Comme les journalistes étrangers et les instances indépendantes restent interdits d’entrer dans la bande de Gaza, chaque camp profite du brouillard de la guerre pour avancer son propre récit : le Hamas en dénonçant un génocide contre les Palestiniens, l’armée israélienne en assurant protéger au maximum les civils dans sa lutte contre le terrorisme. “Israël tente de sauver la face alors qu’il doit affronter des accusations de génocide, mais aussi prouver qu’il n’agit pas de manière disproportionnée, qu’il ne viole pas les lois de la guerre, qu’il ne doit pas devenir un Etat paria, qu’il n’est pas la force déstabilisatrice du Moyen-Orient, pointe Tahani Mustafa, spécialiste du conflit israélo-palestinien à l’International Crisis Group de Londres.
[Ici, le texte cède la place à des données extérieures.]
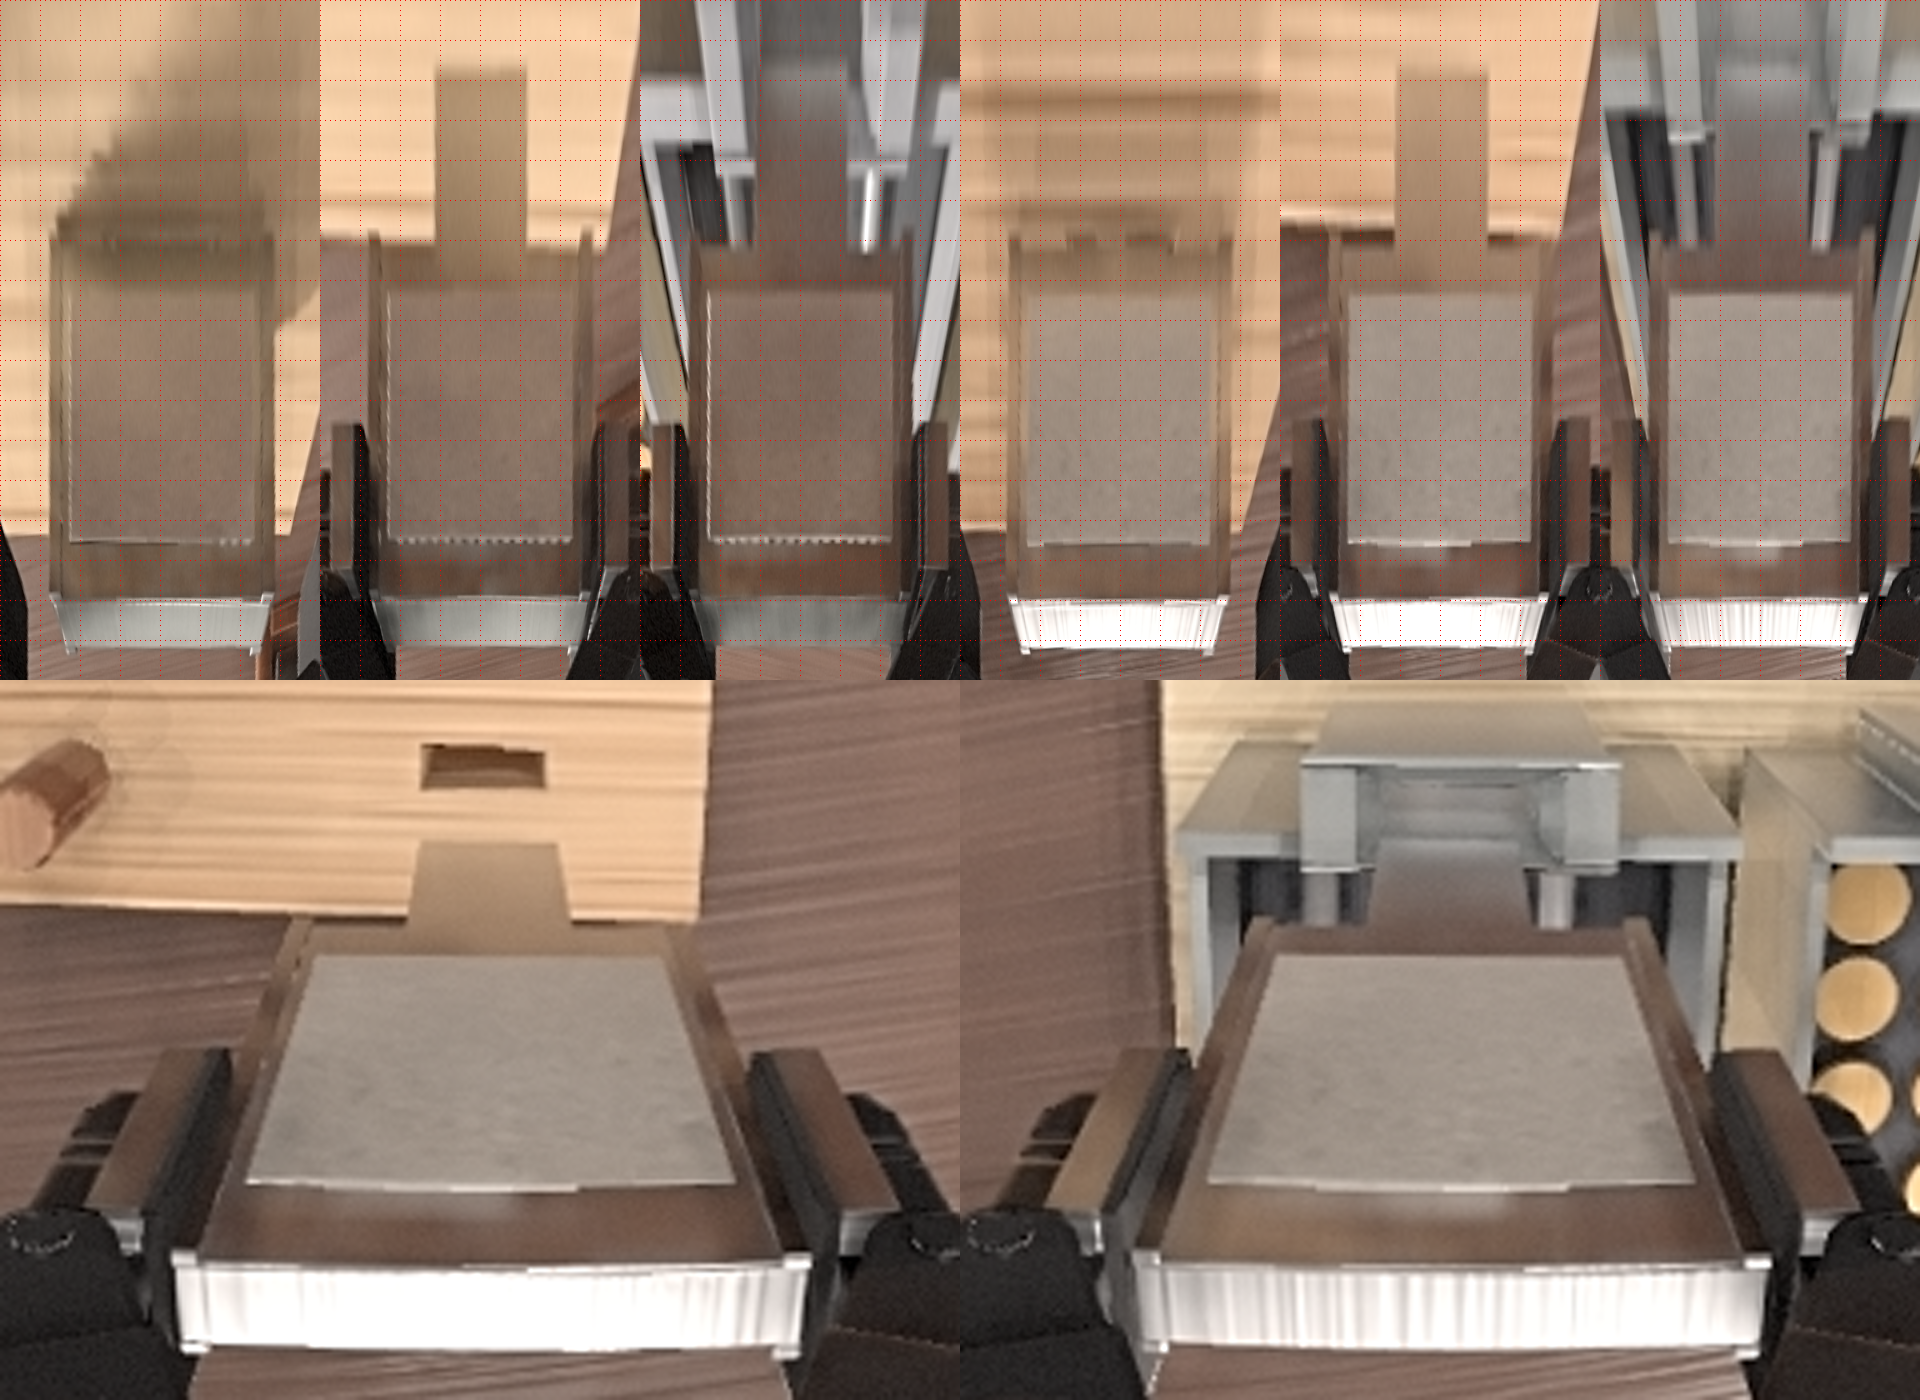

Lors des précédentes attaques, les statistiques sur le nombre de morts données par Israël étaient, à la fin, très proches de celles fournies par les autorités gazaouies. Avant le 7 octobre, même l’administration américaine se reposait sur les informations du ministère de la Santé de Gaza.”

Malgré les polémiques, l’ONU maintient sa confiance à cet organe gouvernemental de la bande de Gaza, donc en lien direct avec le Hamas. “Mais le ministère de la Santé de Gaza est géré par des médecins et par des technocrates, rappelle Tahani Mustafa. Ils travaillent en étroite collaboration avec l’Autorité palestinienne [NDLR : en Cisjordanie] pour établir les certificats de décès et de naissance, ainsi que tous les papiers d’identité qui sont édités à Ramallah et non à Gaza. Ces fonctionnaires gazaouis sont d’ailleurs payés par l’Autorité palestinienne et ne doivent donc pas être vus seulement comme les membres d’un organe du Hamas.”

Par ailleurs, les compétences des autorités médicales de Gaza et le maillage hospitalier extrêmement fiable du territoire sont reconnus à l’international, malgré le fort taux de pauvreté dans l’enclave palestinienne. En 2014 par exemple, 99 % des naissances à Gaza ont eu lieu en présence de personnel médical professionnel, contre 80 % en moyenne dans le monde.

Néanmoins, ce décompte de morts reste particulièrement complexe dans un environnement de guerre, où 62 % des logements ont été détruits d’après un rapport conjoint de la Banque mondiale et de l’Union européenne. “De très nombreux collègues me disent que le réseau médical de Gaza s’effondre, et donc que les données [sur le nombre de morts] doivent être de moins bonne qualité aujourd’hui que lors des trois ou quatre premiers mois de la guerre, indique Leslie Roberts. A cette époque-là, des évaluations externes montraient à quel point ces statistiques étaient solides.” Ces données moins fiables pourraient tout autant entraîner une sous-évaluation du nombre de morts qu’un gonflement des statistiques.

Chaque camp peut donc continuer d’avancer son récit. Sans oublier, comme le rappelle Peter Lintl, que “le nombre de morts n’est qu’une partie de cette guerre et de la catastrophe humanitaire en train de se jouer, notamment avec le risque de famine de plus en plus majeur”. Là aussi, le brouillard de la guerre ne doit pas faire oublier l’essentiel.